3) Outra ideia que tem circulado por aí: vamos vender dólares para aquecer a economia. Acho que a maneira correta de aquecer a economia é tomar medidas que façam sentido para o nosso desenvolvimento, fazendo com que a iniciativa privada tenha vontade de investir. Não é com dinheiro das reservas que vamos conseguir esse crédito com os empresários.

4) O mundo olha com bastante carinho para países que possuem um bom colchão de dólares, porque, em momentos especulativos, eles conseguem se proteger de uma forma melhor. Passam menos sustos, pois, em caso de emergência, o Banco Central pode vender os dólares para segurar uma possível desvalorização da moeda local. Alguns falam da crise de 2008, quando tínhamos algo próximo de US$ 200 bilhões em reservas cambiais e conseguimos passar bem pelo cenário internacional adverso. Mas são tempos e histórias diferentes. Hoje temos crise na China, que vai crescer menos; crise política pesada no Brasil; queda do preço do petróleo, que pode afetar a nossa economia. São crises diferentes, que não podem ser comparadas.
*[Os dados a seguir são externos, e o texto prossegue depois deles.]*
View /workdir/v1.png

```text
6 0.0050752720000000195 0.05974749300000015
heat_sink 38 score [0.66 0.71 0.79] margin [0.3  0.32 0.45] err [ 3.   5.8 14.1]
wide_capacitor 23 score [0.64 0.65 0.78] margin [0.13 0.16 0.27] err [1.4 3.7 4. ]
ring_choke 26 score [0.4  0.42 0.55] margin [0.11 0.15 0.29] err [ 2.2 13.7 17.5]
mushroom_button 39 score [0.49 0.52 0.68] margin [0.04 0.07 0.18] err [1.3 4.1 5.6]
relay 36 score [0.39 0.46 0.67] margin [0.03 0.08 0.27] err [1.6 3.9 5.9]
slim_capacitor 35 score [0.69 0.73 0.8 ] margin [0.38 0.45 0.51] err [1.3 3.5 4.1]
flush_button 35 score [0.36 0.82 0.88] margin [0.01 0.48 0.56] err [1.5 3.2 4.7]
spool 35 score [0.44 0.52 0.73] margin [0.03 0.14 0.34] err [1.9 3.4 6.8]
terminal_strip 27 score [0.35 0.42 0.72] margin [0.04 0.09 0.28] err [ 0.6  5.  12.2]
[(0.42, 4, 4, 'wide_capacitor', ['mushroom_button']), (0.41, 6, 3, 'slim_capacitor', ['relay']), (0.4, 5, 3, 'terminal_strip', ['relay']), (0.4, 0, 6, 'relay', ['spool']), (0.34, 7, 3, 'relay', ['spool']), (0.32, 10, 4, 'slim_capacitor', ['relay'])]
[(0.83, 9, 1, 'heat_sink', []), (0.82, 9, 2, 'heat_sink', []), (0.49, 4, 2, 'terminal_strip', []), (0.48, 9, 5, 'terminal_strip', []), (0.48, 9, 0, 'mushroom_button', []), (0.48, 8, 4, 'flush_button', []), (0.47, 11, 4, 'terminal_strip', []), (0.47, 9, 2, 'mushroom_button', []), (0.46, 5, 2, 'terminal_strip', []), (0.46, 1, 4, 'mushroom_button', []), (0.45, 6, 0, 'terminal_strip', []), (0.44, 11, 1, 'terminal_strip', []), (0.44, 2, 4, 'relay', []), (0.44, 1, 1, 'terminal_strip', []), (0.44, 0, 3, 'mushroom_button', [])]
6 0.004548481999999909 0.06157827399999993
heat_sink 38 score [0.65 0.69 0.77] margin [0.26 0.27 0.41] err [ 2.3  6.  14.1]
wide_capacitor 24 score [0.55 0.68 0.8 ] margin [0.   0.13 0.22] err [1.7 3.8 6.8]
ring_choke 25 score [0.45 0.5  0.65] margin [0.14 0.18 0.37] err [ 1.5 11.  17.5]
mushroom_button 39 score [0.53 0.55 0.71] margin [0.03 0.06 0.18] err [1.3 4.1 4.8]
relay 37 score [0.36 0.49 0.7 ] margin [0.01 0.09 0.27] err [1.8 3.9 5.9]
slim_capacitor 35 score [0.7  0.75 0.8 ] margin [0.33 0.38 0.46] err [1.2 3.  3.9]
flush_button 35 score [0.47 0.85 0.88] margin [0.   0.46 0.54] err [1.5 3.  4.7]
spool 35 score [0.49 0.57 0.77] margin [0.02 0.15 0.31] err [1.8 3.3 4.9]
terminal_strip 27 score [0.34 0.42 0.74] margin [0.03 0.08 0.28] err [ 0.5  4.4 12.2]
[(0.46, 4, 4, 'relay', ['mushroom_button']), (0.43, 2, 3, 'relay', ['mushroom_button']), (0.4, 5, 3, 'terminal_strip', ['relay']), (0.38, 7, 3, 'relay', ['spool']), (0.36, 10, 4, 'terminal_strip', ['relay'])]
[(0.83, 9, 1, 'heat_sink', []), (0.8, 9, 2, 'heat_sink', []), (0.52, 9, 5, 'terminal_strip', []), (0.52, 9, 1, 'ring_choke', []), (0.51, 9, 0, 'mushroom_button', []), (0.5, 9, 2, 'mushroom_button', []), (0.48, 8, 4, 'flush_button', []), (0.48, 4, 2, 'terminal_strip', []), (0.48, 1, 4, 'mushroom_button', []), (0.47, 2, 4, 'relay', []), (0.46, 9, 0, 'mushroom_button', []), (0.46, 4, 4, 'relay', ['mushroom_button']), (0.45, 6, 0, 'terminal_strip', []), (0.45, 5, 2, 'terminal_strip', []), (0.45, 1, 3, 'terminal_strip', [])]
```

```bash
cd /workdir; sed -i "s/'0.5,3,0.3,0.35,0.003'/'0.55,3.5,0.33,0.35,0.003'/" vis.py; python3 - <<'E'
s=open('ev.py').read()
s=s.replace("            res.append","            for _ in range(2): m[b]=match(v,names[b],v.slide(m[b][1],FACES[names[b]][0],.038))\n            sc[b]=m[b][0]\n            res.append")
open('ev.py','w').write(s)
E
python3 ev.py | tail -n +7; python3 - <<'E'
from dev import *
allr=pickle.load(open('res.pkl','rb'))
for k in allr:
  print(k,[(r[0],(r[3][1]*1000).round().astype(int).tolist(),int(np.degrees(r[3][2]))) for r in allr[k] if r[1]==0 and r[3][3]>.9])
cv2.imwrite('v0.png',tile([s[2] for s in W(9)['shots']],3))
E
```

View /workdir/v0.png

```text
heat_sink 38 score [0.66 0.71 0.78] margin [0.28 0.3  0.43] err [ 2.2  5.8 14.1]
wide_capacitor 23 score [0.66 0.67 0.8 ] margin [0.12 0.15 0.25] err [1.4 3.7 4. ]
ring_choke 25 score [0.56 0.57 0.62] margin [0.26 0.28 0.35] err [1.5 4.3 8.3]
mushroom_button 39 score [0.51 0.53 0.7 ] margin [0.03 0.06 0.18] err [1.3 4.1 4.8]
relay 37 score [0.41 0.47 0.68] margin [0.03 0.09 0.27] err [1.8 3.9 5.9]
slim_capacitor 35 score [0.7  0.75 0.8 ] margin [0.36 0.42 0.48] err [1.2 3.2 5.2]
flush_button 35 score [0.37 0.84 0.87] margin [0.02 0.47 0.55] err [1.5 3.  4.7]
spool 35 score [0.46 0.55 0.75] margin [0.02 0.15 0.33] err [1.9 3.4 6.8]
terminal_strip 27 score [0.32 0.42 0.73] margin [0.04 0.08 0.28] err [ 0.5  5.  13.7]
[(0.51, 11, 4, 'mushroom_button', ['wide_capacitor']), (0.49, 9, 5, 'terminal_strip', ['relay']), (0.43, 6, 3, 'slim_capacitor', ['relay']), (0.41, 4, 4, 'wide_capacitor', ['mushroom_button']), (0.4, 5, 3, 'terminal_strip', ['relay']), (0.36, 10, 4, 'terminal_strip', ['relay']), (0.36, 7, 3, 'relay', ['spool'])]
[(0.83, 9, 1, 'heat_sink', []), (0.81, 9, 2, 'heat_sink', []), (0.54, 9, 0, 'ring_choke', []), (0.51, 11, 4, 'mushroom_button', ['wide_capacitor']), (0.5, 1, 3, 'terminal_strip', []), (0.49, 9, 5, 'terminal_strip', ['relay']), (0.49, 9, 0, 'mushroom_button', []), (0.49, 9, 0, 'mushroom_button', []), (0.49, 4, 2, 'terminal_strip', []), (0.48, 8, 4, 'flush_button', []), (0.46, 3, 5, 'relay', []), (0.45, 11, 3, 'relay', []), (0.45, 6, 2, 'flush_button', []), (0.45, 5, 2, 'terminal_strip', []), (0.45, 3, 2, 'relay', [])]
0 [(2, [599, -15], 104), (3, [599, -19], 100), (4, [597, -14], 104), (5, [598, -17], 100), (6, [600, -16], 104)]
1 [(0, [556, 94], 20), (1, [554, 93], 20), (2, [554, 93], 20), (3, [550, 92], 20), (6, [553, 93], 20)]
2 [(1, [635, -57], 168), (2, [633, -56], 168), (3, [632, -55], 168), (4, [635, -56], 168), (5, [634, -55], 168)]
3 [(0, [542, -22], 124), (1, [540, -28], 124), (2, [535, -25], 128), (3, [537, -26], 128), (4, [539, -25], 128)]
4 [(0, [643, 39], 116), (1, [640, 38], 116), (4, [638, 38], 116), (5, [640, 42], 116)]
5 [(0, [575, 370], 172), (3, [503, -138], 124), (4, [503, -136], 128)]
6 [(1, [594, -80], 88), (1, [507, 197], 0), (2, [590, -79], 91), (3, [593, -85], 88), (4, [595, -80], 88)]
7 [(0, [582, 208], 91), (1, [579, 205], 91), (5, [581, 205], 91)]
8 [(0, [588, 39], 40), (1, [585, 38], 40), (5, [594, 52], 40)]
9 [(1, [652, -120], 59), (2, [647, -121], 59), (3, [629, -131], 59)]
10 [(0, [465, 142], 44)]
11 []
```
5) Por último, se começarmos a consumir as nossas reservas, vai ficar cada vez mais difícil o Brasil voltar a ter grau de investimento. O que as agencias de risco vão pensar: “o governo brasileiro teve que vender reserva cambial para aquecer a economia. Que país é esse que não tem crédito?”. Seria terrível para nós e acabaríamos sofrendo mais um rebaixamento nas avaliações dessas agências.

 

Mas e se o governo resolver vender?

Aí a grande questão é: como fazer essa venda? Imagina o Banco Central com um caminhão de dólares para vender. Os bancos, sabendo disso, vão querer comprar por preços cada vez menores, forçando uma valorização do real e atrapalhando vários setores da economia. Fora a incerteza que pode causar no mercado, gerando questionamentos como: “O que está na cabeça do Banco Central? Até quando ele vai vender? Por que comprar agora, se posso comprar mais barato amanhã?”. Pode se tornar uma verdadeira desgraça para a paridade da nossa moeda.

 

Conclusão

Sou completamente contra vender dólares para aquecer a economia ou tapar buracos, a não ser em caso de “emergência das emergências”, com o Brasil perdendo totalmente o crédito mundial. Mas ainda estamos bem longe disso.

Portanto, vale o ensinamento dos meus pais sobre aproveitar a xepa. Excesso de oferta e pouca demanda fazem os preços se deteriorarem. No caso da economia brasileira, isso vai mais atrapalhar do que ajudar.

Presidente Dilma, deixa o Banco Central quieto nas suas Políticas Monetária, Cambial e de Crédito. Não inventa moda, pelo amor de Deus!